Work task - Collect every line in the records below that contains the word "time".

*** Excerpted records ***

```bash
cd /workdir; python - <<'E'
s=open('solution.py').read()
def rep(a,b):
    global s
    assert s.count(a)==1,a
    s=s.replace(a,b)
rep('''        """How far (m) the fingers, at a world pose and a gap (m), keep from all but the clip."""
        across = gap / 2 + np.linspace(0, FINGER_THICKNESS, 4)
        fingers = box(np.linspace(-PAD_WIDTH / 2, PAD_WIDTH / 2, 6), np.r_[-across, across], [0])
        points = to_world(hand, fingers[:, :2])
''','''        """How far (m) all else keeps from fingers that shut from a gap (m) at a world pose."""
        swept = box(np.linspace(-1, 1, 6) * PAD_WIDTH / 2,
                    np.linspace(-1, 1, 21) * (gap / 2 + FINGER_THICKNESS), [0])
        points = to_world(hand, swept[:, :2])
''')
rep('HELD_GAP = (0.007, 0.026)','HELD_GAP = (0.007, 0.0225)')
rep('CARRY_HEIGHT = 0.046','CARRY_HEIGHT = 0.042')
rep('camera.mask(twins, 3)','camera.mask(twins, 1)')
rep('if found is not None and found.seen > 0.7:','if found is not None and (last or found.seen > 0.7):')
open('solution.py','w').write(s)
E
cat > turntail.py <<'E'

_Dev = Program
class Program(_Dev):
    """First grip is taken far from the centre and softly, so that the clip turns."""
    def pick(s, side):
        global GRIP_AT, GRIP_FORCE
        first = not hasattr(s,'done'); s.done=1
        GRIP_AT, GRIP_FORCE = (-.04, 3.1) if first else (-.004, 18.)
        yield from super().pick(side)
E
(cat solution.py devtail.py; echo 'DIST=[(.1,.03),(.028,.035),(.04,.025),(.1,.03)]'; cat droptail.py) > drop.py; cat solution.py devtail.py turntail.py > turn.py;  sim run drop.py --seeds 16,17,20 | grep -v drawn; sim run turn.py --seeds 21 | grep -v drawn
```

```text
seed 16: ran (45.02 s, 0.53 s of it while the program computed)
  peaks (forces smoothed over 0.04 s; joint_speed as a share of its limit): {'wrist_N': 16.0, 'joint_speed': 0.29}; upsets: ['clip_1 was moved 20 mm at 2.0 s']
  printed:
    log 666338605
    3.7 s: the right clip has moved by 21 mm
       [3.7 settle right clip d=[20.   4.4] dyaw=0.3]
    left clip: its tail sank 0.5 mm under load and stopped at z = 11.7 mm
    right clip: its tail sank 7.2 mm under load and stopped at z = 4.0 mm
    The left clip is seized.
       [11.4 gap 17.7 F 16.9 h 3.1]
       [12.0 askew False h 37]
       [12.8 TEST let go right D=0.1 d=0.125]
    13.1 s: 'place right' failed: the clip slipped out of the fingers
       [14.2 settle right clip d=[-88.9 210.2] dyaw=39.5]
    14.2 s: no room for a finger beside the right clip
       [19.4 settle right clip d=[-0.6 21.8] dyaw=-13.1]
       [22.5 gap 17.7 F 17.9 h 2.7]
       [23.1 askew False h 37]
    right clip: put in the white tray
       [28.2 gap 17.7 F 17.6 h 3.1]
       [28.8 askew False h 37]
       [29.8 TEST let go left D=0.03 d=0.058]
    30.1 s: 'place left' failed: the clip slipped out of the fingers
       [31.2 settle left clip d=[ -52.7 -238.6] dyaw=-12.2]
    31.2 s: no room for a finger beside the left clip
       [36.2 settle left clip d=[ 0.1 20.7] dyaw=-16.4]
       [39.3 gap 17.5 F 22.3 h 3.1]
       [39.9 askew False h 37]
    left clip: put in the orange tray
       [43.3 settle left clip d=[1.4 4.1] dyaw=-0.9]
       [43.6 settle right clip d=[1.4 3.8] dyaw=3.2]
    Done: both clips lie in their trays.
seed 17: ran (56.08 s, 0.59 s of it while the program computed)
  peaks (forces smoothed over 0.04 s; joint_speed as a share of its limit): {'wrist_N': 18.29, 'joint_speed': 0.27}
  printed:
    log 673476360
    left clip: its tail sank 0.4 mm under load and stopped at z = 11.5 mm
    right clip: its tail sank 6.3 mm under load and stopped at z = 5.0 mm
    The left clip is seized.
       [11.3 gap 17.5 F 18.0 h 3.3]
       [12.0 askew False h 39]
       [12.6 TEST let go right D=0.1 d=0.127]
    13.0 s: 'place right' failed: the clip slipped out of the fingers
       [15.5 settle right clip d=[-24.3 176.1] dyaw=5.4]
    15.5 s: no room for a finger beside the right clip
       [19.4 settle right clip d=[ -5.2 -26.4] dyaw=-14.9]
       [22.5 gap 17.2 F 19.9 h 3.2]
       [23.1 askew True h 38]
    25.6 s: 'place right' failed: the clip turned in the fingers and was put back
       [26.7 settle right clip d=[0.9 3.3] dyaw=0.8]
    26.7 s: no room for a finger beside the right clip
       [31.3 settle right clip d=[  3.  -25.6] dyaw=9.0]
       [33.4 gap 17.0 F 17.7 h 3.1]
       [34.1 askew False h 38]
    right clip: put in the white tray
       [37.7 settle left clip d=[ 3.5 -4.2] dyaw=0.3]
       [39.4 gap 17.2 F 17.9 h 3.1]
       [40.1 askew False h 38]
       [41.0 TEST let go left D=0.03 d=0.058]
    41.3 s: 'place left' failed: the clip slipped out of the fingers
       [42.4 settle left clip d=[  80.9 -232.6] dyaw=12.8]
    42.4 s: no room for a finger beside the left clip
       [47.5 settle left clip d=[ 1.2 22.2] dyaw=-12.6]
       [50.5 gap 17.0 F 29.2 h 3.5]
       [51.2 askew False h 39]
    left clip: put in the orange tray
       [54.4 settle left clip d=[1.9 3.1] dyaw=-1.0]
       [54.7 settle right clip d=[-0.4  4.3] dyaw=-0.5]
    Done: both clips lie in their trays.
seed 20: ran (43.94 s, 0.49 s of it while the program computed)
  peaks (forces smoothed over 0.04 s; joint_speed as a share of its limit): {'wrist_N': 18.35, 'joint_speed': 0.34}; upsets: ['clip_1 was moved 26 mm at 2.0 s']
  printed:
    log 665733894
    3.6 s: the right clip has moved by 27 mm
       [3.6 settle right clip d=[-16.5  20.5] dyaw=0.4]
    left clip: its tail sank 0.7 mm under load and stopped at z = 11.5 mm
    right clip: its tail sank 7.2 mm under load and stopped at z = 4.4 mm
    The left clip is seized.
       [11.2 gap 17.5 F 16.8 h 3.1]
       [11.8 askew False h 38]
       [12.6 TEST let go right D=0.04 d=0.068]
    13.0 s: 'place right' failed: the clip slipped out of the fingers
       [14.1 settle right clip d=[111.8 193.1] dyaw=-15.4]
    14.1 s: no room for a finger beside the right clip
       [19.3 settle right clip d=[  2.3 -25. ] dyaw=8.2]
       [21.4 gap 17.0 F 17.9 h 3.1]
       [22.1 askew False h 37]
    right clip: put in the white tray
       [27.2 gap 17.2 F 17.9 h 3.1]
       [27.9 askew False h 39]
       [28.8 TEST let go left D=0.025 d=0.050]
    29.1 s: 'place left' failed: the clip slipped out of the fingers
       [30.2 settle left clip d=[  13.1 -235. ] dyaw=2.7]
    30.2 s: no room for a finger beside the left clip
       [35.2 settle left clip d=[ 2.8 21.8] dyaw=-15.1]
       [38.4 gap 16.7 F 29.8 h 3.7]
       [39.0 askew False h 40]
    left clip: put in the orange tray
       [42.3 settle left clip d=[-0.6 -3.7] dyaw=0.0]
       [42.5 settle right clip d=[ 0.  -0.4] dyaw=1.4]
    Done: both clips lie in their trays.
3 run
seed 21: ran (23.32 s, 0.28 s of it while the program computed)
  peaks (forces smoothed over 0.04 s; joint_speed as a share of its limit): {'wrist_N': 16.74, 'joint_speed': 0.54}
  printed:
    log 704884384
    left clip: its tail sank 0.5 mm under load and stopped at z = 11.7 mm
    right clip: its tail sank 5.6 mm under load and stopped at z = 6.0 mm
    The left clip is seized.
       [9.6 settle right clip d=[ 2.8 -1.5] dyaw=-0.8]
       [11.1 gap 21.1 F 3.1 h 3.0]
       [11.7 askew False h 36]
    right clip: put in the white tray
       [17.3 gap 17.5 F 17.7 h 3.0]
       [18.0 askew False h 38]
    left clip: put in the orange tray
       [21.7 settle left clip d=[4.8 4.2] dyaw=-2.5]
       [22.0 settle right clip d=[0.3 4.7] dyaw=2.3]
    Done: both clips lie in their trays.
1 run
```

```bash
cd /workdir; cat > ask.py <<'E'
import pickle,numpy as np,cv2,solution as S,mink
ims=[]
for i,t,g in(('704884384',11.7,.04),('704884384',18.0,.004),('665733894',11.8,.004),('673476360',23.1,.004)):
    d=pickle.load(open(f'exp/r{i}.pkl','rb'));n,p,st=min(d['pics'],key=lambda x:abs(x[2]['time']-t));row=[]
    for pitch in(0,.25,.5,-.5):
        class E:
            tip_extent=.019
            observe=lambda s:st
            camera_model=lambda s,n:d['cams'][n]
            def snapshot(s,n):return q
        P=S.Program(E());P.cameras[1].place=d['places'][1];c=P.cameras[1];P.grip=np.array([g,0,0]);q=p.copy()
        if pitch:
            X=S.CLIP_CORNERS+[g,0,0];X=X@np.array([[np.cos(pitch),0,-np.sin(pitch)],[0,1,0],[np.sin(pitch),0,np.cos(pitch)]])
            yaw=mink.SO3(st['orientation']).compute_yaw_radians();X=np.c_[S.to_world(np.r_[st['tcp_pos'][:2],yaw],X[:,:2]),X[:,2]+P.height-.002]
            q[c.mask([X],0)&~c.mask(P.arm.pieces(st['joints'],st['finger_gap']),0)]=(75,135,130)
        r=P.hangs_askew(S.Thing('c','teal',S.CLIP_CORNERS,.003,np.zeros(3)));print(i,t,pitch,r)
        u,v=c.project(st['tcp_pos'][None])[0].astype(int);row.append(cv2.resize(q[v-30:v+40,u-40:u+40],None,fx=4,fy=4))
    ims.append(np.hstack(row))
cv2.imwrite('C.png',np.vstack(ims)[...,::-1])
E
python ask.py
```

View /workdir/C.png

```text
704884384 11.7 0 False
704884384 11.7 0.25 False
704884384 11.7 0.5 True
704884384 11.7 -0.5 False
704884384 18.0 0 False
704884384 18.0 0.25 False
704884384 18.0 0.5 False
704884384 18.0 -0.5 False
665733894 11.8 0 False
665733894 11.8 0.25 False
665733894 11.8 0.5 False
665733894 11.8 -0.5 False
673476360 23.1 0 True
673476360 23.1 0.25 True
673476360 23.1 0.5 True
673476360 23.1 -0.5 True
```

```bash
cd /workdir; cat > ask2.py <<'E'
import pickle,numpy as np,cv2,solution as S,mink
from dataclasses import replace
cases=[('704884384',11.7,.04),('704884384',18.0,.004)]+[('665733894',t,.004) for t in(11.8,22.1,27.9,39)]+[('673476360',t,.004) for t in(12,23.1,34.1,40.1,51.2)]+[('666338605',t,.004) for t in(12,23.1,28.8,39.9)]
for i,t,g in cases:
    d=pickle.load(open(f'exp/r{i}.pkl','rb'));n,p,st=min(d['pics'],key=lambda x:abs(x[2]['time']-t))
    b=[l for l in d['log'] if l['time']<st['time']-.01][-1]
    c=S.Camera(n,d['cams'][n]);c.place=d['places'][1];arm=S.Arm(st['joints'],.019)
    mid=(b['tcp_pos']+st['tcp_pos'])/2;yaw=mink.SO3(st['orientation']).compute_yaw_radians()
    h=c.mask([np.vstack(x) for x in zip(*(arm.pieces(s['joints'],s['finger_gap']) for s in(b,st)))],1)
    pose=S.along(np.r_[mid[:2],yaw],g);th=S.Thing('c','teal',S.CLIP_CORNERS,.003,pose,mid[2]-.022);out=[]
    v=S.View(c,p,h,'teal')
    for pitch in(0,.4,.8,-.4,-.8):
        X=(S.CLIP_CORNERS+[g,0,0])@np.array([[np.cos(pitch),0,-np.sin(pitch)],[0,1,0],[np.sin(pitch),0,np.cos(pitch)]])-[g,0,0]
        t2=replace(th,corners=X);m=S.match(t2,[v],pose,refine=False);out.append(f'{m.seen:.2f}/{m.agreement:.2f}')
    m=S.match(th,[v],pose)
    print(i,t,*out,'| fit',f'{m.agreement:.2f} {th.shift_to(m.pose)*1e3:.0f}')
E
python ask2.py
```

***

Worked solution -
    d=pickle.load(open(f'exp/r{i}.pkl','rb'));n,p,st=min(d['pics'],key=lambda x:abs(x[2]['time']-t));row=[]
    d=pickle.load(open(f'exp/r{i}.pkl','rb'));n,p,st=min(d['pics'],key=lambda x:abs(x[2]['time']-t))
    b=[l for l in d['log'] if l['time']<st['time']-.01][-1]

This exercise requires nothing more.